Touch down: Bangkok. 3am, humid, sweaty, loud, overcast and full of tall buildings. As well as a kind taxi driver named Peter who was waiting with our name on a sign to whisk us into the city to the River condominiums, a place I booked off VRBO on the west bank of the Chao Phraya river next door to the Peninsula Hotel. He pulled into the driveway and we piled out ino the gleaming lobby of this grand highrise with fountains and bamboo and marble floors, and attendants who even at 4am came running, sliding on their socks, to open the door, greet us and take our bags to the elevator. I'm liking it already.
Up we go to the 21st floor and into our pad for the week. We pull open the curtains, get the AC running, and see all of Bangkok below us, lit up and brights. The river flows and small boats are going up and down its center even in the middle of the morning. The kids want to know about jet lag. Do we have it yet? Are we going to get it? Should we sleep, should we stay up? We opt for staying up. By now it's after four and it seems silly to sleep. Would throw us off our game entirely. So we unpack, explore our rooms, hop on rock-hard beds (a staple in Asia we will find), marvel at the faucets in the sleek bathrooms, and decide to find the swimming pool.

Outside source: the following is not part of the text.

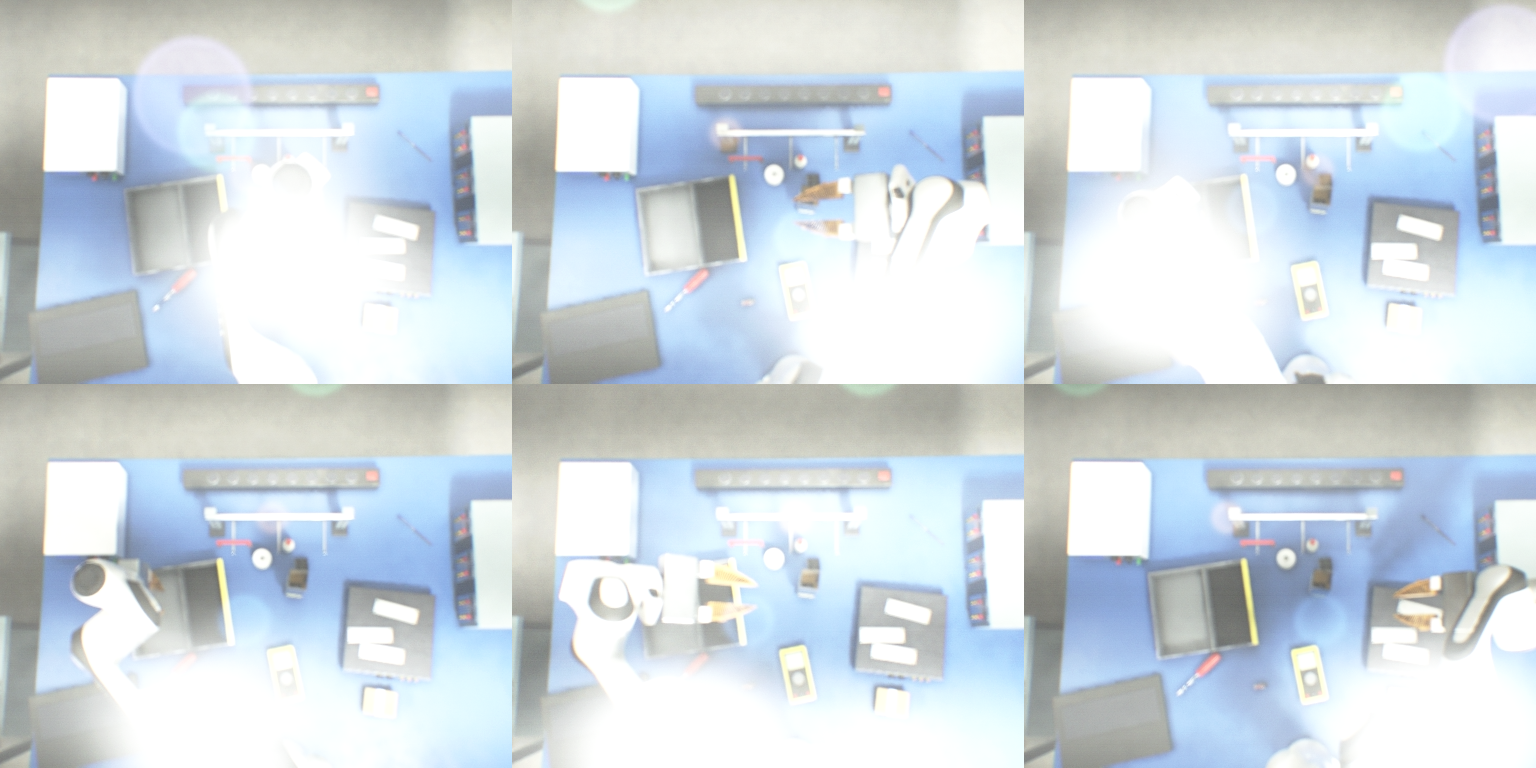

The kids and I head back down the elevator. It's dusky, still warm and weirdly still, and we creep out on floor five to take a swim. What we find is unbelieveable. We're so excited we can hardly stand it. There is a series of 4 pools, all rectangular and tiled with iridescent grey and silver tiles, stretching about 400 feet from where we stand through these gardens with papaya, banana and palm trees. The fruit is hanging on them for the picking. We crawl quietly into the first one, knowing that probably we shouldn't be swimming at 5. Above us loom these enormous towers of metallic, mirrored blue. We're in this oasis of water surrounded by highrises. The water is the perfect temperature, just right for the morning. We decide to keep walking through the gardens--Reddy finds a badminton court where he can bounce the basketball he's been carrying with him since LA. Then the gym, and then another pool that absolutely floors us.
It's a single pool that is surrounded by wooden decks that look like swimming platforms on a lake. It stretches from one end of the complex to the other, where there's nothing but an edge dropping off into the lake. Or so it seems from where we stand 500 feet away. We get in and crawl through the water as the sky is starting to lighten and there's a bit more activity on the river. We swim to the end, and there's a glass wall separating the pool from the river below. I lie on my back, feel jet lag start to wash over me, but have such a feeling of utter bliss lying in a body of water in Bangkok with my happy kids and the sky lightening above me, inviting us to come out and explore her city.